Seagraves sold the ranch in 1936 to another Houston oilman, Daniel J. Moran, the president of Continental Oil Co (Conoco). Moran also bought the land Seagraves had lost and ended up with a ranch of about 6,800 acres. He named his estate "Mo-Ranch" and proceeded on a building campaign that created a self-sustaining village-including ice house and power station. An engineer by training, Moran designed impressive buildings, primarily from Hill Country limestone and oilfield pipe-materials easily accessible to him. The Main Auditorium, Guest Lodge, Chapel, Loma Linda Lodge, River Dorm, and Catwalk-and a host of smaller buildings supporting ranching activities-were built under his supervision and often with his direct involvement.
Distinctive, hand-painted San Jose tiles from San Antonio and intricate ironwork by German-born Erich Riesel add rich detail to Moran's structures. A large swimming pool lined with 2 million tiles was built beside the Manor House on the bluff overlooking the river. Entertainment and hospitality were a hallmarks of Moran's efforts. The Main Auditorium was designed for roller skating, basketball and showing movies. The Guest Lodge was built for the comfort of his family and Conoco supervisors who concluded lengthy tours of company facilities with stays at the ranch. And the river slide, still a favorite with guests seven decades after its installation, is purely for fun.
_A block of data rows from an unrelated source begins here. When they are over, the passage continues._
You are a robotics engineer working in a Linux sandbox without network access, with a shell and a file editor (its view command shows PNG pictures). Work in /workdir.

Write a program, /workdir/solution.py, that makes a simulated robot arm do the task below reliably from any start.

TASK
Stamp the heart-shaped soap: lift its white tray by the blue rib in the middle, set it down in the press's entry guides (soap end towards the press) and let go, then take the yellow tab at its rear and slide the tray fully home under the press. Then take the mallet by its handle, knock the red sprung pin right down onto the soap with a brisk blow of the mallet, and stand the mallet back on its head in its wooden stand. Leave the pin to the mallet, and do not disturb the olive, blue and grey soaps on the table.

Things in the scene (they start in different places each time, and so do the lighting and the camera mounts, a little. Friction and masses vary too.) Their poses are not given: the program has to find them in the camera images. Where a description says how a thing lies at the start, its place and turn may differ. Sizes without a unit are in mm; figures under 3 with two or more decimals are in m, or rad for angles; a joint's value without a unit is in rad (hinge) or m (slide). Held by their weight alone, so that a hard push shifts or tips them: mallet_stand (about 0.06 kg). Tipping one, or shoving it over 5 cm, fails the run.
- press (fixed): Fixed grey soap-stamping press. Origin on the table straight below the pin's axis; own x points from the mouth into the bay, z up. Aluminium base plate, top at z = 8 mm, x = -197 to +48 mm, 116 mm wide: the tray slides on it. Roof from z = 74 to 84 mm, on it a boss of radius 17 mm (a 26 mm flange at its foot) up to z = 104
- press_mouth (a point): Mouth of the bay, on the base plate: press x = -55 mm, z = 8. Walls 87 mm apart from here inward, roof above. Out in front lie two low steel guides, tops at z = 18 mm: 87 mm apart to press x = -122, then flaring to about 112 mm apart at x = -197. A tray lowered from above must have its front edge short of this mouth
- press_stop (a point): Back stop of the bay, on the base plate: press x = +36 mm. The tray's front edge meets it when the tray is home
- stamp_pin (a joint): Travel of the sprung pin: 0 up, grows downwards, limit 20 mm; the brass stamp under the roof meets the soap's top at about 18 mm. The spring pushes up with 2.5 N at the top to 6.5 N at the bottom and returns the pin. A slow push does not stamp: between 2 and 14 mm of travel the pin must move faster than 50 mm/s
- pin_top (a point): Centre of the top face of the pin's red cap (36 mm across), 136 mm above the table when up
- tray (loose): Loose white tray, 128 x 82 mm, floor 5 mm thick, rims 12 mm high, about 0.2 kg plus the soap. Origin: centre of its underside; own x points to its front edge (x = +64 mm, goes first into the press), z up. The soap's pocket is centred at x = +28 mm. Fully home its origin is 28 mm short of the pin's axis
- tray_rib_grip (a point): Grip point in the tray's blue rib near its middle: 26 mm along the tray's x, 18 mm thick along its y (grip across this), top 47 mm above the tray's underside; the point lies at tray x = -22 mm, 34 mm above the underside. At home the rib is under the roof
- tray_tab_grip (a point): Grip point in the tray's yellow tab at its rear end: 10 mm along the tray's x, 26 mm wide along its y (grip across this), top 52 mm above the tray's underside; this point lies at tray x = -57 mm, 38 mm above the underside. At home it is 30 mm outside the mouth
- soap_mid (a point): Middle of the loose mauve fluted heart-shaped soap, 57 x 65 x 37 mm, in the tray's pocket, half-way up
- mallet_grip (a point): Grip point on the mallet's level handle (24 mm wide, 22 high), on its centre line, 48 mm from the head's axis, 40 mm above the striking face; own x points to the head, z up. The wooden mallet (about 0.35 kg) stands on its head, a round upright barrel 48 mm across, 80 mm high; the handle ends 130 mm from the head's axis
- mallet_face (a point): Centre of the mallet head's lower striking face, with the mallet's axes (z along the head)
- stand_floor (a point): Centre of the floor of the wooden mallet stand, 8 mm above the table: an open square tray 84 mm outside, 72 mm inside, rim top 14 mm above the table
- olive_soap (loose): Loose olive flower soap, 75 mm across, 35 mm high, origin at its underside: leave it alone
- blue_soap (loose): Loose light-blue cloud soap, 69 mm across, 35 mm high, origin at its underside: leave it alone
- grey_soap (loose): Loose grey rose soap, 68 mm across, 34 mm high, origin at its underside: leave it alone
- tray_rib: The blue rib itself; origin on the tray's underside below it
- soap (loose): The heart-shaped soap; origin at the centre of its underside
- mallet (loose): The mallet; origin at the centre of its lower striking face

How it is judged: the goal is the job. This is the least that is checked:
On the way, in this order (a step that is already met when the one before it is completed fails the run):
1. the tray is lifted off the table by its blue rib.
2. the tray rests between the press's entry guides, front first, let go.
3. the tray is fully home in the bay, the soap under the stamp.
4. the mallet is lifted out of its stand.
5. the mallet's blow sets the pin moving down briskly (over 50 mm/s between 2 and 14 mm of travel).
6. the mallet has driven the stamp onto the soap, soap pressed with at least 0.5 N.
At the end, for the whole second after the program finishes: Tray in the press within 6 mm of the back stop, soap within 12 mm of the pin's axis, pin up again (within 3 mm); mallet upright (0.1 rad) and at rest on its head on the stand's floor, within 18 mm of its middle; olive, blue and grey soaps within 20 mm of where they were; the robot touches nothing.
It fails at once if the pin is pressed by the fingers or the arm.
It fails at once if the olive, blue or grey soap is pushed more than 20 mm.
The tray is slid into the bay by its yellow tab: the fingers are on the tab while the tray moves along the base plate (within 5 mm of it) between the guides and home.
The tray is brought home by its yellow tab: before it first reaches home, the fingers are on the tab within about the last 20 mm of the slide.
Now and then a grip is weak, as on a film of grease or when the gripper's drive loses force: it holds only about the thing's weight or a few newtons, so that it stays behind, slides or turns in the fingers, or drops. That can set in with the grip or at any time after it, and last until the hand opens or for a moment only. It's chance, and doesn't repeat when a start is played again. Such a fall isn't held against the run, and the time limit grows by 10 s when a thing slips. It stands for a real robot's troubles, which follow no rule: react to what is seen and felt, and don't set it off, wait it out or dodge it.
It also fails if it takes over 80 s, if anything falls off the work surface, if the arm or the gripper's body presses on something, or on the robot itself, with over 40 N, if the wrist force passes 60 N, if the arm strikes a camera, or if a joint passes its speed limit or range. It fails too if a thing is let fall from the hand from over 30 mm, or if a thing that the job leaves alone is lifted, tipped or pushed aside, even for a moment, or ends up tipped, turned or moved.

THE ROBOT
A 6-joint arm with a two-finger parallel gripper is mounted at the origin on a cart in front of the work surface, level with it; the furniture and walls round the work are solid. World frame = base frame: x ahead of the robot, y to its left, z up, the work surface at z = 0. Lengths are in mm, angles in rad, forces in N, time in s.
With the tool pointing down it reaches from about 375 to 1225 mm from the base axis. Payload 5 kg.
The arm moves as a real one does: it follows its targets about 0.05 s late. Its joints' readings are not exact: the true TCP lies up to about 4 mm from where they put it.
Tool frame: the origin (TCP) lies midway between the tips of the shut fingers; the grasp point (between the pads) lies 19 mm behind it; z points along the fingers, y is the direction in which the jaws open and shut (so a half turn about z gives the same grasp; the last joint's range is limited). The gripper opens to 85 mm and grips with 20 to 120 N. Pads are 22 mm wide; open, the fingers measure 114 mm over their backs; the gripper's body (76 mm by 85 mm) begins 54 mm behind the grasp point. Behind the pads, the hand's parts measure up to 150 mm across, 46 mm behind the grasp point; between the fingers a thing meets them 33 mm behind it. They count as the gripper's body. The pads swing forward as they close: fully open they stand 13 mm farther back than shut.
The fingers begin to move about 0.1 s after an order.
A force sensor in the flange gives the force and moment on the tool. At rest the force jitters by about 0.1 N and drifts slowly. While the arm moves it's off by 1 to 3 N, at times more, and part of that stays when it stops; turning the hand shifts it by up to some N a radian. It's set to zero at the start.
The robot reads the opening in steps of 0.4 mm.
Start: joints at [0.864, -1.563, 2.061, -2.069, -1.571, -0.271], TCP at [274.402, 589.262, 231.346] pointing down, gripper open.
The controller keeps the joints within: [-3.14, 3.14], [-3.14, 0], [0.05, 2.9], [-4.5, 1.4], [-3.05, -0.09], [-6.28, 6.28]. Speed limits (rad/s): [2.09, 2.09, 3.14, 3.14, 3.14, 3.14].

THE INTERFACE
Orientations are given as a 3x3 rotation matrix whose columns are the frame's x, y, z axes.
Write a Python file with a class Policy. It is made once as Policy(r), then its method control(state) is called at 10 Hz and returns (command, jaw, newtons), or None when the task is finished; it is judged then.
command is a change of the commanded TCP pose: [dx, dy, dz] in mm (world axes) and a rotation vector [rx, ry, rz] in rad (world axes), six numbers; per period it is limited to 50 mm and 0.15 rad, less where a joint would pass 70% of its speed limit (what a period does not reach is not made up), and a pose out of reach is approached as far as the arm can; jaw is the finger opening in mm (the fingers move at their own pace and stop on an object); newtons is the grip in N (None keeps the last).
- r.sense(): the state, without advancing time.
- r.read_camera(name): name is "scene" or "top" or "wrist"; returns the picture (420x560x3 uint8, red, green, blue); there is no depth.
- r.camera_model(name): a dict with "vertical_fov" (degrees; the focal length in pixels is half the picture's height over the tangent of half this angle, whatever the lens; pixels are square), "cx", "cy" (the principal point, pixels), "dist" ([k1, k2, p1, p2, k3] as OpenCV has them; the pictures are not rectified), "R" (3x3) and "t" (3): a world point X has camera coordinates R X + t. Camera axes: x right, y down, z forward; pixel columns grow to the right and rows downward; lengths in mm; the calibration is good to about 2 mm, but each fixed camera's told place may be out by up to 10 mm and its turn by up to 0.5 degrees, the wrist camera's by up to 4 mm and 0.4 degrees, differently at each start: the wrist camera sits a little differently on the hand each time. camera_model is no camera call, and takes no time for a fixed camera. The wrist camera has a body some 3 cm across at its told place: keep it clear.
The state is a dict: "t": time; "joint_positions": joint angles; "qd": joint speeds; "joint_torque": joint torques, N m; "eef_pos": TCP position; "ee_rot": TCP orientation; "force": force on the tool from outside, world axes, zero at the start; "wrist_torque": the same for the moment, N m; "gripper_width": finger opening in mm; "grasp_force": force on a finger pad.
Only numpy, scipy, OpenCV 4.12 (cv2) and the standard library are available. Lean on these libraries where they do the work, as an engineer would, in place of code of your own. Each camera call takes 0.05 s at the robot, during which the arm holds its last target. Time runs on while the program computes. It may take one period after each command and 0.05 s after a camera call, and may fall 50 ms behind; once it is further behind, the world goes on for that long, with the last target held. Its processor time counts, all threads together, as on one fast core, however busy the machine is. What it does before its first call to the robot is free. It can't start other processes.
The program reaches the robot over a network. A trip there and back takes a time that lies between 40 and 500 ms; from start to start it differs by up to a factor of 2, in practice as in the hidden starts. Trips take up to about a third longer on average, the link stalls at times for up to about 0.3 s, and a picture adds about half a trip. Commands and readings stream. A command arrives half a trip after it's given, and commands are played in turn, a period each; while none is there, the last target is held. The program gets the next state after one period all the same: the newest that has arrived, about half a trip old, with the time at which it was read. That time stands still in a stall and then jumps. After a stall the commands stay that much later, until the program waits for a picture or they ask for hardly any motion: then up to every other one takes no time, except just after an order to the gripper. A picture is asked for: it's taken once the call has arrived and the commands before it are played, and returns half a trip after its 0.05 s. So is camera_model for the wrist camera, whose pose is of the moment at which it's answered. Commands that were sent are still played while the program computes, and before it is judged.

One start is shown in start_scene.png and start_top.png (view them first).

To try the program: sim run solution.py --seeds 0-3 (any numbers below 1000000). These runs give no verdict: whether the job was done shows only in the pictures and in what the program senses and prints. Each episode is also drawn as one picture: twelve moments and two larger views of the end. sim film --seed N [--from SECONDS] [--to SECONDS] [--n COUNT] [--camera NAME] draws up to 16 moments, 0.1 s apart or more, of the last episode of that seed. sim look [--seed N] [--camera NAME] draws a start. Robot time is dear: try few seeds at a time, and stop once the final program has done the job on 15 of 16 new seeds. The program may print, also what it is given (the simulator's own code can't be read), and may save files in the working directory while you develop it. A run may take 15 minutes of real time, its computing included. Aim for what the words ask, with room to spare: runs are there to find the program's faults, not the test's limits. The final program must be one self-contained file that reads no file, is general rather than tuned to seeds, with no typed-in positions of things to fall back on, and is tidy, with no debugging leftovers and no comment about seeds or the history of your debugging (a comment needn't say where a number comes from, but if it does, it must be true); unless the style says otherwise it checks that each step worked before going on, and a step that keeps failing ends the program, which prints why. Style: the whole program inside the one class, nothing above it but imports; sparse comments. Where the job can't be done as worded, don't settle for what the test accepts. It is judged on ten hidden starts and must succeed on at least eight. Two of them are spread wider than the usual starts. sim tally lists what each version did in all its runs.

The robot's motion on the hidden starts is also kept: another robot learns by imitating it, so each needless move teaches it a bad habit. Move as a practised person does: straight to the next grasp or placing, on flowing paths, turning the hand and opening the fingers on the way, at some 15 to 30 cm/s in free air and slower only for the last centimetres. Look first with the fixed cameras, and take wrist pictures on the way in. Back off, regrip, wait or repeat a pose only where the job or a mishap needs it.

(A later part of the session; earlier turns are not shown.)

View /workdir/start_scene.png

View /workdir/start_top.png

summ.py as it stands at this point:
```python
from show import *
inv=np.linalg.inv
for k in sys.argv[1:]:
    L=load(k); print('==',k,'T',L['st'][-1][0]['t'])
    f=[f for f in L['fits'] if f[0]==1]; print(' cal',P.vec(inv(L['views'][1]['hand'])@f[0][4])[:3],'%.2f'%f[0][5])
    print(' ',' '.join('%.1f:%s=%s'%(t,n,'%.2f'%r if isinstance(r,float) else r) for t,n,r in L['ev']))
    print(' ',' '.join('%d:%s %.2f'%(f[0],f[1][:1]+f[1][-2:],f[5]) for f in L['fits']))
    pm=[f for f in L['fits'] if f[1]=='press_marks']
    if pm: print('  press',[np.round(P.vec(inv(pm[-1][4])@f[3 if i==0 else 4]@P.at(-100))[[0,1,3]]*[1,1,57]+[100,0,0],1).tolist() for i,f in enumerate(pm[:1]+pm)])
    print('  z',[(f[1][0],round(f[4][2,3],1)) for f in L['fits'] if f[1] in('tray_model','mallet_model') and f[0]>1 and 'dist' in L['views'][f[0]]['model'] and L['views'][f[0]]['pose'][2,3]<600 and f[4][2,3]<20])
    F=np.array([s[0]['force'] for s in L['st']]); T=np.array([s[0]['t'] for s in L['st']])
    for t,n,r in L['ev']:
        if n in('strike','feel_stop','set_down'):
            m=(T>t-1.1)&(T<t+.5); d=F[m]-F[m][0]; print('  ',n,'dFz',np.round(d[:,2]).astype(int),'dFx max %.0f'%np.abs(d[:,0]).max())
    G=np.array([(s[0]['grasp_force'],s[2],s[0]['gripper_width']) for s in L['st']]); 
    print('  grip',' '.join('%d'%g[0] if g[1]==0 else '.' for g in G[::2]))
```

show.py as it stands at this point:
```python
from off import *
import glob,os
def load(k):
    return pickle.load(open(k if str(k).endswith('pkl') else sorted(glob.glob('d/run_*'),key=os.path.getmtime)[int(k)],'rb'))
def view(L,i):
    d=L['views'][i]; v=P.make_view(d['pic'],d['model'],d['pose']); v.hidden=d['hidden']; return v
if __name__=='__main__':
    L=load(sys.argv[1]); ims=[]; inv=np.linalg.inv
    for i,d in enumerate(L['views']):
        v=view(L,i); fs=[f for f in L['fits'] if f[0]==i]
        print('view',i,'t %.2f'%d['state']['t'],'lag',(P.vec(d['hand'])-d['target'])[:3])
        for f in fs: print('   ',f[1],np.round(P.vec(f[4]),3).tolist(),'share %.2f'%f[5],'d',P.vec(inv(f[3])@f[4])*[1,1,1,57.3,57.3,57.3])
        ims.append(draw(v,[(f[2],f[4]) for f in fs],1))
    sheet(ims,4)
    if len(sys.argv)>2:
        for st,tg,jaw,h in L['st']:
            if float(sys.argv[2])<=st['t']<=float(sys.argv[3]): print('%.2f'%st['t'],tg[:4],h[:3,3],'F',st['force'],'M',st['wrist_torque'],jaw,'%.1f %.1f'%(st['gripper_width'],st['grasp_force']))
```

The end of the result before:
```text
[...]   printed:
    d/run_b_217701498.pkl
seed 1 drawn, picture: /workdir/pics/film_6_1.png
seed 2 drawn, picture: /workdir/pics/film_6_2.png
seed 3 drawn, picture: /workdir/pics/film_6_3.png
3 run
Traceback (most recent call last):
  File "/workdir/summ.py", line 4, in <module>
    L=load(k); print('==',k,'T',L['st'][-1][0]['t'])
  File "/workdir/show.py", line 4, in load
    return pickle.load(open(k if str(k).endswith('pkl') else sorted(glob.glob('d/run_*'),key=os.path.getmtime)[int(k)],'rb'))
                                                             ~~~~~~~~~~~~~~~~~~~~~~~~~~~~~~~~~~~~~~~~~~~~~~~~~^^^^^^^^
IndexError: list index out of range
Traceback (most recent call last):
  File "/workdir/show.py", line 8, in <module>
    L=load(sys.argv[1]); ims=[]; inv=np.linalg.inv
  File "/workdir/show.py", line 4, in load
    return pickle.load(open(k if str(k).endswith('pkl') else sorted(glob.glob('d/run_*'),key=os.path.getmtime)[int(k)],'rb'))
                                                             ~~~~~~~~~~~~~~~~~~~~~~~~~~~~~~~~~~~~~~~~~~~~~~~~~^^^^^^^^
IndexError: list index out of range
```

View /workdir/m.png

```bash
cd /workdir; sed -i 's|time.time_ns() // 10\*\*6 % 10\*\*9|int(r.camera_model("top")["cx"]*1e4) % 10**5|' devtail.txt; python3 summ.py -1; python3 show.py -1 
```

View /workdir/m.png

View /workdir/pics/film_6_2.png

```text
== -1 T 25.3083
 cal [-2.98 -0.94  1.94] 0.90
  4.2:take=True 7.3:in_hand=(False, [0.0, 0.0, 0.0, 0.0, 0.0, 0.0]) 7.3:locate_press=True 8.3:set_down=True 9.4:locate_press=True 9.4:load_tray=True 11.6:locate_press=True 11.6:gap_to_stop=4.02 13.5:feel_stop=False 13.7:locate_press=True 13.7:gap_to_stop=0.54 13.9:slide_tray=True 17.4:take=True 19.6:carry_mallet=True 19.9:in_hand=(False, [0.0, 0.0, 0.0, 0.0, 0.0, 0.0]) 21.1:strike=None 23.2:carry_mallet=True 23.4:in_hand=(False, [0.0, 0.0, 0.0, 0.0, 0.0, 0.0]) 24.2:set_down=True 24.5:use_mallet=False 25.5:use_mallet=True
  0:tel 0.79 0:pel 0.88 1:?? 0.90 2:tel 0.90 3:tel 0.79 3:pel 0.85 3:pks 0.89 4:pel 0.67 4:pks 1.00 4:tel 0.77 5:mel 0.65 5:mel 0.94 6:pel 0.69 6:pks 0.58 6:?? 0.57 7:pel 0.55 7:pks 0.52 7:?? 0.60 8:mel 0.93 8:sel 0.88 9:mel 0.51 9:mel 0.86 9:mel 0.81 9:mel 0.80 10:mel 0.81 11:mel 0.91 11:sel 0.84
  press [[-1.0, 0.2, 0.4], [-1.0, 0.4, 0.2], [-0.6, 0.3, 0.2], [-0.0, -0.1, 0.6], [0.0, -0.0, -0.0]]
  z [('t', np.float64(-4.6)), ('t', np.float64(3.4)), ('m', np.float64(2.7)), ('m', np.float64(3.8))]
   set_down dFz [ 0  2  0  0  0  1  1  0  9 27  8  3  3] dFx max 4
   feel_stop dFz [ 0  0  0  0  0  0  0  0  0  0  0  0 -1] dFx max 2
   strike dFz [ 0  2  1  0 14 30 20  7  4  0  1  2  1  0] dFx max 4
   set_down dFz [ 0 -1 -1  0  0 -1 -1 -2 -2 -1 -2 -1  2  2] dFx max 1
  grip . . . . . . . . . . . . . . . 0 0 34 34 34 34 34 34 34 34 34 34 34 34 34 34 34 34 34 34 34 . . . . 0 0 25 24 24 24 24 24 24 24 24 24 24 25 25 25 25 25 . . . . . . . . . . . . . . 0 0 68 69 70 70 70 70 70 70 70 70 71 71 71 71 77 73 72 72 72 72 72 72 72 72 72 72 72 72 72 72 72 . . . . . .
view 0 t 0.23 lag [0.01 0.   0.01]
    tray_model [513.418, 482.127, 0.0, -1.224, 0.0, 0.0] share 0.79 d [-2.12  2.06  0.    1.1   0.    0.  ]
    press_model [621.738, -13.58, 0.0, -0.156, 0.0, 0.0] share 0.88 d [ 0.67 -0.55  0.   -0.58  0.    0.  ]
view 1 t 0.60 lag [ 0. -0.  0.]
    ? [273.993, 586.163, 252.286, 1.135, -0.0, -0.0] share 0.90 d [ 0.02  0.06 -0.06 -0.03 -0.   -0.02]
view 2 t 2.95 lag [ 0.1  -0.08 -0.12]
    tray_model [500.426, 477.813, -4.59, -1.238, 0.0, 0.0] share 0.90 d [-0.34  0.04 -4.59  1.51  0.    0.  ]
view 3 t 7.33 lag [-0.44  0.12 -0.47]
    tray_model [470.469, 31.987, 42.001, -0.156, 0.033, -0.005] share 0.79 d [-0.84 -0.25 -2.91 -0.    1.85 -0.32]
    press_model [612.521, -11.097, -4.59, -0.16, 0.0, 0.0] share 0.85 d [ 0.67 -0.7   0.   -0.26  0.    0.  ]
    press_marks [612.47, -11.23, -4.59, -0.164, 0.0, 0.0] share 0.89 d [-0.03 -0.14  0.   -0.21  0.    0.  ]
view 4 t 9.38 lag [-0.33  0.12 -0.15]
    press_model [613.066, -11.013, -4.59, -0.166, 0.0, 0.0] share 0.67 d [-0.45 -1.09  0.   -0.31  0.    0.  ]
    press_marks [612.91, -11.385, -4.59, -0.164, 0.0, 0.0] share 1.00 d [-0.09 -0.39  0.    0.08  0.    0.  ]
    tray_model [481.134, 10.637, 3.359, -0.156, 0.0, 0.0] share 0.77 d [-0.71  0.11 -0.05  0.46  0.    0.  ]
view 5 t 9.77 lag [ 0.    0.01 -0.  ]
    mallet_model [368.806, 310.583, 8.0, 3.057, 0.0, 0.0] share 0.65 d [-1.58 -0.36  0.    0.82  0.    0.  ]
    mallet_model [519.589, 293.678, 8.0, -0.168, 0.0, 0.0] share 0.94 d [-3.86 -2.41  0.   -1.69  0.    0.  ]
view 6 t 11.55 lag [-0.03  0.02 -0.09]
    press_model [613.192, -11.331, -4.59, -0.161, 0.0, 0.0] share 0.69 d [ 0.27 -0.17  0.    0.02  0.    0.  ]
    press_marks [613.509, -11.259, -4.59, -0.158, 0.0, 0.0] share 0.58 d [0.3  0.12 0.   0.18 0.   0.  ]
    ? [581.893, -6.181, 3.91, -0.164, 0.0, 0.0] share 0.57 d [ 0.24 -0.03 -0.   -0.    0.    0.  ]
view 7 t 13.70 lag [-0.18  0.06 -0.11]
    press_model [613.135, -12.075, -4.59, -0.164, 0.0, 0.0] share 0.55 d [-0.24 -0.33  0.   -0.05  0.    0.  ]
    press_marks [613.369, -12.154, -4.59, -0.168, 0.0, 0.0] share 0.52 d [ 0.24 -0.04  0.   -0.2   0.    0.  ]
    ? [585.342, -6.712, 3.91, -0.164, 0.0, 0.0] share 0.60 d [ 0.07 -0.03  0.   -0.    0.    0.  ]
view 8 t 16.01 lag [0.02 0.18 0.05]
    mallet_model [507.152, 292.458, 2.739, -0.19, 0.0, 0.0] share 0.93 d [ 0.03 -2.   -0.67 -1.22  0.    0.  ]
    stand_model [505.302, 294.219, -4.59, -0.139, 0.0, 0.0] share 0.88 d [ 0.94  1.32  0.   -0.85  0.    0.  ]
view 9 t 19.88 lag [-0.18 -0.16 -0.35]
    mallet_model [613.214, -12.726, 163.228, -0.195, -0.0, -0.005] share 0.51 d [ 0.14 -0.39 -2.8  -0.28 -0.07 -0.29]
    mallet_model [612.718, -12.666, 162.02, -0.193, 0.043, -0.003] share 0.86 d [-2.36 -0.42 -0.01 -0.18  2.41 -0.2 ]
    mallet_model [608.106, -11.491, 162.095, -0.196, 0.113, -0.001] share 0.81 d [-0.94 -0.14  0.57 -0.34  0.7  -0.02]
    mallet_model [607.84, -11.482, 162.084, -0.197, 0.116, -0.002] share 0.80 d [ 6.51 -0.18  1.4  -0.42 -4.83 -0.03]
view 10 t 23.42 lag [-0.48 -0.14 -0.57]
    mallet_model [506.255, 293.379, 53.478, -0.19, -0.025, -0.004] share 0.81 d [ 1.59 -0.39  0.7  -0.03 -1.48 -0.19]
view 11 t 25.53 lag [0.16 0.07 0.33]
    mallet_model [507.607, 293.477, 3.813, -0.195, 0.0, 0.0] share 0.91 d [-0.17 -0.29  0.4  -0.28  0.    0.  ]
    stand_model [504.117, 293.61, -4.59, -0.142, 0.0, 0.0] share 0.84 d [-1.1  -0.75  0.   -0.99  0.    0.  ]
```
Moran died in 1948 at age 59 from a brain tumor, and his widow, Marie, sold the ranch to the Presbyterian Synod of Texas for $512,500, which needed a successor to its outgrown facility at Westminster Encampment in Kerrville. It was a leap of faith for the Presbyterians. Inspired by the Rev. R. Matthew Lynn, a pastor from Midland who would eventually be elected moderator of the denomination, and led by respected churchmen like the Rev. Charles L. King of Houston, Texas Presbyterians approved the purchase, then completed a highly successful fundraising effort to pay for the ranch. The following year, 6,500 acres were sold to the State of Texas and became the Kerr Wildlife Management Area. Over the years adjoining tracts were bought by Presbyterian Mo-Ranch, bringing the total acreage back up to around 500 acres.
Over the 65 years since the purchase, the managing board of Presbyterian Mo-Ranch Assembly added more structures to Moran's estate-a dining hall (now the Mabee Registration Building) and Pheasant Run motel facility were built in the 1950s. Three decades later, further growth in guest numbers made it necessary to add the Wynne/Flato Lodges and the King Dining Hall. All additions were designed to fit into the architectural themes set by the ranch's first owners.
Today, Presbyterian Mo-Ranch Assembly serves more than 34,000 men, women and children each year. As with the first people to come here, they continue to seek spiritual nourishment, fellowship and renewal in this special place on the headwaters of a crystal-clear river.